The Understanding of Metaphor in Lives of Girls and Women

The Understanding of Metaphor in Lives of Girls and Women

Abstract 
As the best writer of short stories in Canada, Alice Munro has consistently produced work in which precise social observation and penetrating psychological insight are expressed exactly with remarkable narrative strategies. Though my thesis is informed by my reading of Munro’s published books, this study does not attempt to analyze the whole stock of her literary work. I concentrate on my discussion on one of her stylistic narrative techniques--- metaphor in Lives of Girls and Women, which is considered her most representative. With the understanding metaphor in the novel, readers know well the character’s complex patterns of existence and the suppression endured by the female characters in a patriarchal society.

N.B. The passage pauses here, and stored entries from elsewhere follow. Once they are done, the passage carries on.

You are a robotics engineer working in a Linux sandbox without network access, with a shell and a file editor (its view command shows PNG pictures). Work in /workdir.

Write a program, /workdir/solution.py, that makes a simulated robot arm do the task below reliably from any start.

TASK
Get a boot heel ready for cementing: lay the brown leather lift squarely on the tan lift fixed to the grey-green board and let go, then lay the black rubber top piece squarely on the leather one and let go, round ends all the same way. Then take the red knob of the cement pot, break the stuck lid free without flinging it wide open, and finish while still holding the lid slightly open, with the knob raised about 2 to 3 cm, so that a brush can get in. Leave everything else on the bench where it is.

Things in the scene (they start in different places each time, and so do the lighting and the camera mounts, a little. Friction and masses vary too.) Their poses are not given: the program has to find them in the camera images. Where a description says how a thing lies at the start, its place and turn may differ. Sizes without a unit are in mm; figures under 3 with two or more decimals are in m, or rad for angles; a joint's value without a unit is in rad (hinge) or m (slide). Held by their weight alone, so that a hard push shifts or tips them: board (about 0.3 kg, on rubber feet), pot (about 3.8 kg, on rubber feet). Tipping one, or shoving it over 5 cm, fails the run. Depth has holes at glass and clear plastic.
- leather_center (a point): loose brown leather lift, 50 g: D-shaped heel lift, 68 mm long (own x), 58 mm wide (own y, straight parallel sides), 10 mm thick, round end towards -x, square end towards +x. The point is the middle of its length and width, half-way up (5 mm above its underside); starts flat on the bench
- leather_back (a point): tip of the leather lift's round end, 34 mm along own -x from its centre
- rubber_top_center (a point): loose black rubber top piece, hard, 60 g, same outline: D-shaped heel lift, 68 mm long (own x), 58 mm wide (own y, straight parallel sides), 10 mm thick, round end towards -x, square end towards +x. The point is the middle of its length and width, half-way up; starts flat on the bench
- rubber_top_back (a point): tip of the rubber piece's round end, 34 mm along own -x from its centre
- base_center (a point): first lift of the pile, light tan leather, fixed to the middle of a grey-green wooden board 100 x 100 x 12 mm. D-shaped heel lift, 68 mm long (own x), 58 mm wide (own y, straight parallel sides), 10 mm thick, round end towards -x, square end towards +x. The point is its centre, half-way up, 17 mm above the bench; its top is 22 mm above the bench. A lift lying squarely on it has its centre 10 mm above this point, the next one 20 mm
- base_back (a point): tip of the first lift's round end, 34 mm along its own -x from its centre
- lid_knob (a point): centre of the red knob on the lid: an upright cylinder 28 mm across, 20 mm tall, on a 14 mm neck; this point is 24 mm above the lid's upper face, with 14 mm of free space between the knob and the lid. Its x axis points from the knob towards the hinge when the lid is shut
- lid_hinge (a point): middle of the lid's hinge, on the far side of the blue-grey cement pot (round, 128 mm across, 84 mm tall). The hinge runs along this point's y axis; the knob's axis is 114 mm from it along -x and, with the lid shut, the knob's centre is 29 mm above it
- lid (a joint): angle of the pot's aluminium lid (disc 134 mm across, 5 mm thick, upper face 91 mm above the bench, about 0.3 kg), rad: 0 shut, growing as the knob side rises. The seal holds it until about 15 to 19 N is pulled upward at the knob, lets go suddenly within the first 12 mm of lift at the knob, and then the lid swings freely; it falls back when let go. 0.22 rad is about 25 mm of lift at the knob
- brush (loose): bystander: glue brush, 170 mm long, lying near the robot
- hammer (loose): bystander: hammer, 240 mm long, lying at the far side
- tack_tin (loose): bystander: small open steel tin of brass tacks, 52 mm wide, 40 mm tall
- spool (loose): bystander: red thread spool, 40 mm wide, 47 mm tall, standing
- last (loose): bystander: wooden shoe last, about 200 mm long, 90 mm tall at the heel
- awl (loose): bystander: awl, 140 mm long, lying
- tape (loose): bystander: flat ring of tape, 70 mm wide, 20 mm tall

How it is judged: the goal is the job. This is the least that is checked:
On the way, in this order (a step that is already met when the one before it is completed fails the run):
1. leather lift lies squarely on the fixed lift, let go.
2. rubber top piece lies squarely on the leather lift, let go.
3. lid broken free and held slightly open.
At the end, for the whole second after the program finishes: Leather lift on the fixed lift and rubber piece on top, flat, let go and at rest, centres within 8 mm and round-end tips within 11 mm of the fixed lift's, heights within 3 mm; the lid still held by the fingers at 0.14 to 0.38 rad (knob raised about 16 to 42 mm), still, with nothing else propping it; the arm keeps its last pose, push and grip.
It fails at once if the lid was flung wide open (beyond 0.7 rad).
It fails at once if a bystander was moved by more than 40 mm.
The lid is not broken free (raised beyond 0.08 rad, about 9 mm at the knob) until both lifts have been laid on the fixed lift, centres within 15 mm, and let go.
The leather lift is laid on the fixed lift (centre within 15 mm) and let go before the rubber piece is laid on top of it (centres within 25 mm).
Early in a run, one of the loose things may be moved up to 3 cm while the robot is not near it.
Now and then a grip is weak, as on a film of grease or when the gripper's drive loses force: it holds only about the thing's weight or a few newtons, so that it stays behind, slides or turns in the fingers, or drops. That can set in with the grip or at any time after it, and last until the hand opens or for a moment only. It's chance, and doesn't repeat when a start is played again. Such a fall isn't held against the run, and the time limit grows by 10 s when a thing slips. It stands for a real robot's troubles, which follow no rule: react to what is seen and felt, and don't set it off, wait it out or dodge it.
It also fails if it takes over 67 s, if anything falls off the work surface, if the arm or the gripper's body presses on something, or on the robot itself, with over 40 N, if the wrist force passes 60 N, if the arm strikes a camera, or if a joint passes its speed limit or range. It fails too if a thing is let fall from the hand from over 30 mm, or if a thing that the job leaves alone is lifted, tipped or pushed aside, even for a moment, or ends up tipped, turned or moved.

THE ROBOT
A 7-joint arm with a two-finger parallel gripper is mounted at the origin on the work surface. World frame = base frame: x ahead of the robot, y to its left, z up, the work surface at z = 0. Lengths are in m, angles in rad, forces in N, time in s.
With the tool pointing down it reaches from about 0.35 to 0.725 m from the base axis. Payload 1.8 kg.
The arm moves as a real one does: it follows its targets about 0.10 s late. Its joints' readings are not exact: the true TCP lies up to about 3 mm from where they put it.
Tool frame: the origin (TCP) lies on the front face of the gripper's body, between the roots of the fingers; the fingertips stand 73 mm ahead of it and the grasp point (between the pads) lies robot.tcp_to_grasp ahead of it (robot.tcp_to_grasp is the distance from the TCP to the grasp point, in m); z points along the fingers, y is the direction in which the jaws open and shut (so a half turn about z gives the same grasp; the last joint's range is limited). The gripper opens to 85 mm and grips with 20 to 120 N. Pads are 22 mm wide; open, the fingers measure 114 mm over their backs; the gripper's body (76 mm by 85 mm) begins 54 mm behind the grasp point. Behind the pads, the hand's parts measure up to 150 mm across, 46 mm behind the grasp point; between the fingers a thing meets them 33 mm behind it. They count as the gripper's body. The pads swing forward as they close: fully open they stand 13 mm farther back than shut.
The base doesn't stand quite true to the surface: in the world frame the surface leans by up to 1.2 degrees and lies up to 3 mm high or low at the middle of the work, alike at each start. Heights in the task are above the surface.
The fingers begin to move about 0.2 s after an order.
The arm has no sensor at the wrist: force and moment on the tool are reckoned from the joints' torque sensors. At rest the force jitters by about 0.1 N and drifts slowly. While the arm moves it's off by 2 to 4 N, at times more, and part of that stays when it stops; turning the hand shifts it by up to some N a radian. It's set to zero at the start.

Keywords: Alice Munro, Lives of Girls and Women, Metaphor

Introduction 
All of the areas of Canadian writing were stimulated by a renaissance of interest in literature and culture in the 1970s, but probably the greatest amount of attention in the 70s was focused on Canadian women writers, such accomplished writers as Margaret Laurence, Margaret Atwood, and Jane Rule. But among many successful women writers, Alice Munro has emerged as the most accomplished one of that decade. Her stories have subsequently been widely anthologized in Canada, the United States, and Britain, and she is internationally recognized as one of the great short story writers in English. Alice Munro is known for stories focusing on the emotional lives of the inhabitants of rural Canada. Her accessible and moving stories set in small and provincial towns like the one where she spent her childhood, are mostly written from the point of view of a young or adolescent girl and address themes of particular interest to women. Among Alice Munro’s collections of stories,Lives of Girls and Women is her most popular fiction, which places her in the top rank in short story writing. It is a set of eight first-person narratives recounting the life of Del Jordan in Jubilee, a fictional small town in southwestern Ontario that bears a strong resemblance to Munro’s own hometown of Wingham. Told retrospectively by an older Del, who has moved away and become a fiction writer, it traces her childhood crises and initiation into adulthood. In this paper, metaphor will be examined to show how this rhetoric means helps readers impressively to understand the social environment and conventional ideas of the small town Jubilee and their impacts on the townspeople.